The year was 1966 and Chuck was 38 years old.  The Costa Mesa church had 25 congregants and they were experiencing division.  In fact, the week after Chuck’s first sermon, about half the church members did not return.  However, the Lord had plans for this core group of people.
 
Within weeks, the attendance at the church started growing as Chuck faithfully taught the Word, in depth and verse by verse.  Soon, there was a surplus of funds and the church put Chuck’s sermons on the radio.

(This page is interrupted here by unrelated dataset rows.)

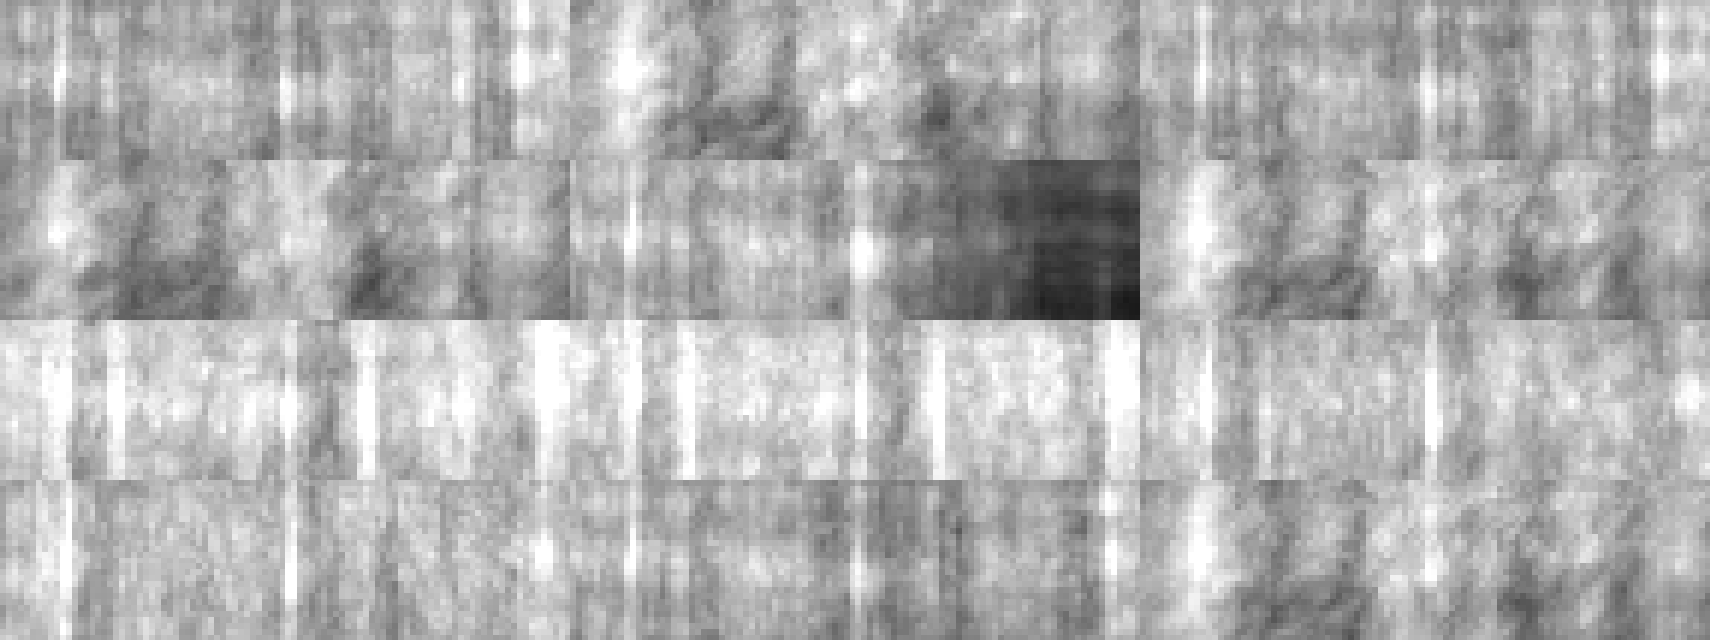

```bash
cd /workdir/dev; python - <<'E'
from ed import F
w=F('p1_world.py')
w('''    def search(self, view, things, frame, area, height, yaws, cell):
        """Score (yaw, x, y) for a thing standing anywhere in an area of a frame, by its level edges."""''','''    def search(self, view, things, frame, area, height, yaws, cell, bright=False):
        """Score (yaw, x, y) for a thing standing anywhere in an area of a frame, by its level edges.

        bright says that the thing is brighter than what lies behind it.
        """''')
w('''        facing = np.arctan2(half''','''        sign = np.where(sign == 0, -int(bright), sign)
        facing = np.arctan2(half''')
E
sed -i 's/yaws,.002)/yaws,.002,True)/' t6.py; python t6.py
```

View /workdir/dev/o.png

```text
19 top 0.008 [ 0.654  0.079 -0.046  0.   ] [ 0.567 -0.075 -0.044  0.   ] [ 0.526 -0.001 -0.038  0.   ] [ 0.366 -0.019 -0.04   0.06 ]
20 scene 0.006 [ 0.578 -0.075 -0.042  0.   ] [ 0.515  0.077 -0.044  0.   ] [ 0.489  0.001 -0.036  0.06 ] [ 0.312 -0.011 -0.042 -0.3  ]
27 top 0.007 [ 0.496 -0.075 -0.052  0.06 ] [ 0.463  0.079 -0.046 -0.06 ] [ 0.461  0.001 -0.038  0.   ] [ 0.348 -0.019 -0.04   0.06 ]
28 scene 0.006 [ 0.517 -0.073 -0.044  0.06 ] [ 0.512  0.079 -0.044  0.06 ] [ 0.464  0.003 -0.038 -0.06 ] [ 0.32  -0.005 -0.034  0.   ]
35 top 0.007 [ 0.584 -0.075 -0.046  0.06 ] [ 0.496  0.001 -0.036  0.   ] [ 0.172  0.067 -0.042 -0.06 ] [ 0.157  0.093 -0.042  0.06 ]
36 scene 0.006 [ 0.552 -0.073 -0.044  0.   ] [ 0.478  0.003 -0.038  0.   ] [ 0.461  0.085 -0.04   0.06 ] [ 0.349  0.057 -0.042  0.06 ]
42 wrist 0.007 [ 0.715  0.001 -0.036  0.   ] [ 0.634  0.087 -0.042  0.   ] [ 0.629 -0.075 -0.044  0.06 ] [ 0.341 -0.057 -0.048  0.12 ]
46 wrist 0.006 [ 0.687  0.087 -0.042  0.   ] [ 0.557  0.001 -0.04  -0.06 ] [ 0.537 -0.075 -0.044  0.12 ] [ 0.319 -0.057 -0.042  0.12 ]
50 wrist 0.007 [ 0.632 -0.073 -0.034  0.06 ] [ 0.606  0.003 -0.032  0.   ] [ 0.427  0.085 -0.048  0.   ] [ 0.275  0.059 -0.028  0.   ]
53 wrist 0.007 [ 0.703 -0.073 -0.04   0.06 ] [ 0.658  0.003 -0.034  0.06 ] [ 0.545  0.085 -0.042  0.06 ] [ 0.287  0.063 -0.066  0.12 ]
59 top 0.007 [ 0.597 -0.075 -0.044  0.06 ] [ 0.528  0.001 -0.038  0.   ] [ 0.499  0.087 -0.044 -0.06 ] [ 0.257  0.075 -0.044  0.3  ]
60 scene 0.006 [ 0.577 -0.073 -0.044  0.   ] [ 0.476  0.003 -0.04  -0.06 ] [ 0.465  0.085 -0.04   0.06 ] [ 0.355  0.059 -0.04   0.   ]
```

The church was crowded and there was no room to expand, so the board started looking for property with room for a larger church.
 
In 1967, Chuck and Kay started noticing the cultural changes occurring in their area.  With three teenagers, Kay especially yearned over the many young people they were seeing on the streets of Huntington Beach, Laguna Beach, and their hometown of Newport Beach.  The hippies seemed to be living on the streets, constantly high on drugs, and living with no stability or purpose.  They often looked disheveled and hungry.  Kay wanted to understand why they chose this life.
 
Their eldest started dating a boy named John whom she met at the local Christian college.  He shared with Chuck and Kay that he had been a hippie himself but that the Lord had done a miracle for him and he had left the lifestyle.  However, he loved and understood the hippies and often gave them rides when they were hitchhiking.  He used the time in his car to witness to them.  Kay asked John to bring a hippie to the house so she could talk to them.
 
John picked up a hippie named Lonnie.  As they each started witnessing to each other, Lonnie told John he hitchhiked just to witness to people who gave him a ride.  John decided this was the hippie to take to meet Chuck and Kay.  Soon Lonnie and his wife moved into Chuck and Kay’s house. 
 
At this time, the church saw huge growth as Lonnie was given a van and started bringing kids to church straight off the streets.  They would listen to the sermon, accept the Lord, get off drugs, and needed a place to live the Christian life.  Chuck asked the church to help the young converts and the church responded by providing houses, with elders to oversee them, where they could live, worship, and study the Word in a safe, pure setting.
 
As the parents of the hippies saw the transformation of their children’s lives, they visited the church services to try to understand what was happening.  Many of them also accepted the Lord and began to live for Him.  The church grew and grew and had to build a larger church to make room for the newcomers as well as the now amazed core group of believers who had originally invited Pastor Chuck to be their new pastor. 
 
There was great joy in the church as the hippies grew in the Lord, married, started families, and went to work. Many went back to their hometowns and started churches there.  Others went back to school or universities,  others started Christian musical groups, and many others moved home to their once fractured, now healed, families. 
 
Over the years, the church started ministries and outreaches to the community and to the world. There were schools and Bible colleges established both here in the States and abroad.  Radio programs, television programs, films,  internet ministries and over 1500 churches were established with the goal of reaching lost people who needed the Lord and then feeding them spiritual food.
 
Pastor Chuck continued to faithfully preach and teach three services on Sunday mornings, another service on Sunday evening, and a week night study until just a few days before his death at age 86 in 2013.  Many of the young people who accepted the Lord back in the hippie days are still walking with the Lord.  They comment on social media about how much they miss “Papa Chuck” and look forward to seeing him in Heaven.  Young people who have just discovered his teaching comment that they appreciate his ability to make the Bible clear and how they have grown in their faith as they have put into practice what they have learned.
 
Throughout his ministry, Pastor Chuck always pointed people back to God.  He knew that the church was the Lord’s work and he never accepted the credit for what the Lord had done.  The early years of failure, testing, trials, and discouragement were proof to Pastor Chuck that it was “Not by might, nor by power, but by My Spirit” that the Lord built His church.  All praise and glory belongs to the Lord, now and forever.